I know I should have sought advice from someone, but really, I didn’t have anyone to confide in.  My mother was nifter when I was fourteen and I had two older brothers.  I felt ashamed to reach out to my aunts and I didn’t have close friends I could trust with such information. So I zipped my lip and suffered in silence – for fifty years.

I knew he hated me.  He would pour grease and tar on my clothing and leave them in my closet.  He would turn off the stove under food I was cooking (for Yom Tov and Shabbos) so that by the time I noticed it, the food would be half raw when it was served.  He would send nasty letters to people and sign my name.  And he would open all my mail and often remove checks made out to me, then endorse and cash them. These are some of the little things he did to squeeze my life out of me; I can’t even bring myself to tell you the worse ones.

So, when he died on the snowy, icy highway night two weeks ago, I felt this unbelievable sense of lightness, as if some huge weight had been lifted off my soul.  I felt no guilt, no remorse and no sadness, only a new sense of total peace and relief.  The torment had finally stopped.

As I said, I played a convincing role at the levaya and during the shiva, for my children.  There were no tears, as they had all been spilled during those years of misery and enslavement.  My children are loving and wonderful people, and I have no regrets for the 50 years during which I kept quiet.

What I do regret is what a waste my life has been and my mind races with thoughts of what I have to look forward.
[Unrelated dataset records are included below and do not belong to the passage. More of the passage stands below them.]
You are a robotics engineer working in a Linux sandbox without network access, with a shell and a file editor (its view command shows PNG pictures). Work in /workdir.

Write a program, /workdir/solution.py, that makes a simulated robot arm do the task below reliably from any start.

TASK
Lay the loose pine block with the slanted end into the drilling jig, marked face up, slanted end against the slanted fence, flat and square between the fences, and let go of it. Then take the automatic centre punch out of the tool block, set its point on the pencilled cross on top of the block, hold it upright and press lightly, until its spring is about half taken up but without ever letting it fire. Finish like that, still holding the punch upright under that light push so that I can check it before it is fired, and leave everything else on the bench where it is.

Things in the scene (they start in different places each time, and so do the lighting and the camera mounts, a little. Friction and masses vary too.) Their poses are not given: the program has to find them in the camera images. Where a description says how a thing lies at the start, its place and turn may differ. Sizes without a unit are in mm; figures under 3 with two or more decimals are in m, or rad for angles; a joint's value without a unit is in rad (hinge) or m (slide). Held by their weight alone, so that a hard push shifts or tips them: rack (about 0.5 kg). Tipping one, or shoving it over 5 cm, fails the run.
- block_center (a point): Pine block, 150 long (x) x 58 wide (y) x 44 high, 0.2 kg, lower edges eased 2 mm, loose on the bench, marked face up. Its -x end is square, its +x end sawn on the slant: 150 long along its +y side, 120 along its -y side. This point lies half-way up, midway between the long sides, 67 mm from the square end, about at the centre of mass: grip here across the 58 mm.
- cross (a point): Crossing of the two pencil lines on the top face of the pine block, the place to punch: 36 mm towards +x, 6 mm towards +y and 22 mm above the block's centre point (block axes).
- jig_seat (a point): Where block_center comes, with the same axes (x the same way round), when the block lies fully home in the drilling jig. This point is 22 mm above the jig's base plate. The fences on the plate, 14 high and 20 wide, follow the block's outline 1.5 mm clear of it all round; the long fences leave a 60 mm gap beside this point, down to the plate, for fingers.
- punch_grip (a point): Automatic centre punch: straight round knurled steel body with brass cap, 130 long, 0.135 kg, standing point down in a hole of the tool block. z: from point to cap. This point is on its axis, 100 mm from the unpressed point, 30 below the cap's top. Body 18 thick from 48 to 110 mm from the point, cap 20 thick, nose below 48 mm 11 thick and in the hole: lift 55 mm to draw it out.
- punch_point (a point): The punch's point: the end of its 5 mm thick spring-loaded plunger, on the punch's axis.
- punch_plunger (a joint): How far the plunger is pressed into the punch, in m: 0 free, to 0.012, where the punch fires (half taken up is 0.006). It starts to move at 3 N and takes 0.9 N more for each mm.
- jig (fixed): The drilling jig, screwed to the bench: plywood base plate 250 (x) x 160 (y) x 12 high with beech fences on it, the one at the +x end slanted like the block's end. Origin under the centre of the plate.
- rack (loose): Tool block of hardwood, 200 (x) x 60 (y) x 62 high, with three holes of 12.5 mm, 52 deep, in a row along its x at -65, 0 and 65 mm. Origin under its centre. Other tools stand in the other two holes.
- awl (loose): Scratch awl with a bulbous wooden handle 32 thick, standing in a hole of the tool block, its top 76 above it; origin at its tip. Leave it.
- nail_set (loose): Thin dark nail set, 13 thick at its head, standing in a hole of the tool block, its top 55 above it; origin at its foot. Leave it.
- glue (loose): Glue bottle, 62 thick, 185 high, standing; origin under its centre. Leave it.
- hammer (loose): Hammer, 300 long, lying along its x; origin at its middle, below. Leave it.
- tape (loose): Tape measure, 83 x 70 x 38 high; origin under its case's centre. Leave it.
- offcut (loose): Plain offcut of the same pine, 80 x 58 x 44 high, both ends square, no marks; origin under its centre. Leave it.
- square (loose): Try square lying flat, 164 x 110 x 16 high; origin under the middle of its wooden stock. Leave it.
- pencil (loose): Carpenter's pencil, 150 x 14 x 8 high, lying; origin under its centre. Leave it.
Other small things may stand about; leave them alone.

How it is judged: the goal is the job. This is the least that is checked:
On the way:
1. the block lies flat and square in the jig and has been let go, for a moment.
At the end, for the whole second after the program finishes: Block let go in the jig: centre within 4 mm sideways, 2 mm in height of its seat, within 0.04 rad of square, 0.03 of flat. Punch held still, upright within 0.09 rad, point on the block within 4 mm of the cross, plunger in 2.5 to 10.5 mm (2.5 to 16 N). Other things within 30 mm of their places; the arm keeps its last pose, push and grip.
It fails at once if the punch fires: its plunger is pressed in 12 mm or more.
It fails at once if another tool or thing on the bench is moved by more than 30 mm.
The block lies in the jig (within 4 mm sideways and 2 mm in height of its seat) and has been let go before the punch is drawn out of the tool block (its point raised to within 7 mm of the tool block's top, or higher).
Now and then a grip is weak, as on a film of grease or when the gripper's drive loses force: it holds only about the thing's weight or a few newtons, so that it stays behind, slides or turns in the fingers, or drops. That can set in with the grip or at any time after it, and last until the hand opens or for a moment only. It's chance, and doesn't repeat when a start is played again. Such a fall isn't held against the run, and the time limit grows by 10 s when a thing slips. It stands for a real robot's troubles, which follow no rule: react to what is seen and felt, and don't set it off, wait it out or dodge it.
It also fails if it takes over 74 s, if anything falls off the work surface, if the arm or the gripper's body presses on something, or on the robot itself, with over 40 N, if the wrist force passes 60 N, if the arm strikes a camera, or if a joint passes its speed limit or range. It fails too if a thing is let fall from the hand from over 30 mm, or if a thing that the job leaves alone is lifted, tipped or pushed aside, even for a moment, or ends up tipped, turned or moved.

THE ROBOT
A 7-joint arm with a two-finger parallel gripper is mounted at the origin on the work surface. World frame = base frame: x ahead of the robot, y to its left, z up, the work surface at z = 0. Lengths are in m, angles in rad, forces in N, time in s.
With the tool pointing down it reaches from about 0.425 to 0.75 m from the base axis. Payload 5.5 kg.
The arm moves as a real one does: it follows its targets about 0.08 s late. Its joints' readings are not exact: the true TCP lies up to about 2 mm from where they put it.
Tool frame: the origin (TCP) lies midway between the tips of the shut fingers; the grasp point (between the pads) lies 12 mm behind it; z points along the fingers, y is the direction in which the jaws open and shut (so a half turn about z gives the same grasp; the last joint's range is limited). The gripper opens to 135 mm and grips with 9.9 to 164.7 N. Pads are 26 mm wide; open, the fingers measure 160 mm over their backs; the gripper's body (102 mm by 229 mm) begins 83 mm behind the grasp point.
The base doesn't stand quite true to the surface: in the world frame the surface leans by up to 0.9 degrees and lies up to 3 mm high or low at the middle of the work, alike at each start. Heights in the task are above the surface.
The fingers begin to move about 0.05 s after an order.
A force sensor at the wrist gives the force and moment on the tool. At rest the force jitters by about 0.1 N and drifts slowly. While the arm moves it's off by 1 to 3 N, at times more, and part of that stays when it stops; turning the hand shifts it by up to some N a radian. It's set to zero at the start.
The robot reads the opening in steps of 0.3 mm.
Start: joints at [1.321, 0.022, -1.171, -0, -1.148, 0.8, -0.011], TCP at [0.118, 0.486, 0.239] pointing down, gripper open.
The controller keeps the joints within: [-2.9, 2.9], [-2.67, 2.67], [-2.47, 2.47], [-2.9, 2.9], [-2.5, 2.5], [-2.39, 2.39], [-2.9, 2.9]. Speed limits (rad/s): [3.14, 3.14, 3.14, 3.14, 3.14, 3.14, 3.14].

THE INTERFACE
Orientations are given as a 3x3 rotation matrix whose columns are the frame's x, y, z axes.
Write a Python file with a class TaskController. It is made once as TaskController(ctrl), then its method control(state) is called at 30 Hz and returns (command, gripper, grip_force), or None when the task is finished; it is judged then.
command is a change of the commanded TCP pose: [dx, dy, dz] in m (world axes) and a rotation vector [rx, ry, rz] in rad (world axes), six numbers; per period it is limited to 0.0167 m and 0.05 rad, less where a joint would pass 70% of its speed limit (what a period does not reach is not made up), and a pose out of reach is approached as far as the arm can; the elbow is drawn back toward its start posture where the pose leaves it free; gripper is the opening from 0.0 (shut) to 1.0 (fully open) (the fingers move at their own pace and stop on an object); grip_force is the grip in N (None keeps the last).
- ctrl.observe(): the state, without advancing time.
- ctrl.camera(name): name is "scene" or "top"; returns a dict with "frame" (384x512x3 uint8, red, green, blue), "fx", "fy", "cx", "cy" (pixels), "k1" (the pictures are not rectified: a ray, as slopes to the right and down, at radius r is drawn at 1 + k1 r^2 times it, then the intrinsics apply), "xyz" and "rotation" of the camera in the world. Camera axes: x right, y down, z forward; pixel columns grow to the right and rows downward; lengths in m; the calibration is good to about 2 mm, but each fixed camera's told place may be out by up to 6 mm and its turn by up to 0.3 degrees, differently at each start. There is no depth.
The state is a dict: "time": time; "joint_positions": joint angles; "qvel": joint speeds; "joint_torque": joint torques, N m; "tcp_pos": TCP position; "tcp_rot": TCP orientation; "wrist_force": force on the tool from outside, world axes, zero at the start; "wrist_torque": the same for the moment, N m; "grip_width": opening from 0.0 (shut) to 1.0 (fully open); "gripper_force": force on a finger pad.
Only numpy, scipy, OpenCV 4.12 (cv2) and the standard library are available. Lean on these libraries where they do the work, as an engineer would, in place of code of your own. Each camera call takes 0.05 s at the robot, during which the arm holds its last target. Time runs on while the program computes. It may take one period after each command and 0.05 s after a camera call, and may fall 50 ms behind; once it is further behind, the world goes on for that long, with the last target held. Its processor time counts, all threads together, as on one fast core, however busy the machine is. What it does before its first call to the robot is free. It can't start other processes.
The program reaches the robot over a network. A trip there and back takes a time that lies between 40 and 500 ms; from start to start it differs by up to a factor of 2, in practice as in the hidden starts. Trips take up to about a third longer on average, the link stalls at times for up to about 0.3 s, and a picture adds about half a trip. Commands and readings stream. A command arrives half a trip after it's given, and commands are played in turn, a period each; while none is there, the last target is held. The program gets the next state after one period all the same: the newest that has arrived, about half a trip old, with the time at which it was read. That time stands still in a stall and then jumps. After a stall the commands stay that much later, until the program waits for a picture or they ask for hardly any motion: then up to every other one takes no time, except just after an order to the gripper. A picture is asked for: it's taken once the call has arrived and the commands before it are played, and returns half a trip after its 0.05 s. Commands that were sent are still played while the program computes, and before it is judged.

I am not a mean person, and I never wished death on him, but am I despicable for the thoughts and the joy that fill my life now that he’s gone?


Dear Friend,

First, let me express my condolences to your children on the loss of their loving and devoted father.  That he was a wonderful father to them alone makes him worthy of that recognition.  To you I say, “Boruch Dayan HaEmes.” This is your “Yovel” year and you have earned the right to enjoy the rest of your life as you wish.  I can only imagine the mental anguish you went through all those years and commend you for your discretion and your ability to keep it to yourself without losing your sanity. You are correct that this is what allowed your children to grow up healthy and mentally sound without any emotional baggage to take into their own marriages.

Judge you adversely, dear friend?  Hardly. It is not my place to pass judgement; surely you know this from the first response I sent you those many years ago.  I cautioned you on three things, the first of which was the possibility of your abusive husband turning on your children in time as well.  The second was that verbal abuse may turn into physical violence. I warned you to be aware of the danger in which you would be placing yourself and your children, and that you should come up with an exit plan should that happen.  And, lastly, I encouraged you to speak to a professional, someone who could help you formulate your options and help you make the right decisions.  That was all I could offer you then, based on the tone and content of your letter.  That you chose to stay and make this sacrifice on your children’s behalf is nothing short of noble.  In that zechus, Hakodosh Boruch Hu stood behind you and lifted you up, giving you the strength not to fall.  Not everyone would be able to withstand what you did.

Sad and joy are both three letter words separated by a universe of interpretation.  All of us find different levels and meanings to those words and though they are polar opposites, on rare occasions, one can experience both simultaneously.  May the joy outweigh the sad memories in the coming days. You have defiantly earned the right to look forward to a bright and happy future.  Don’t look back; rather look ahead to enjoying your golden years with your children and grandchildren in peace and good health.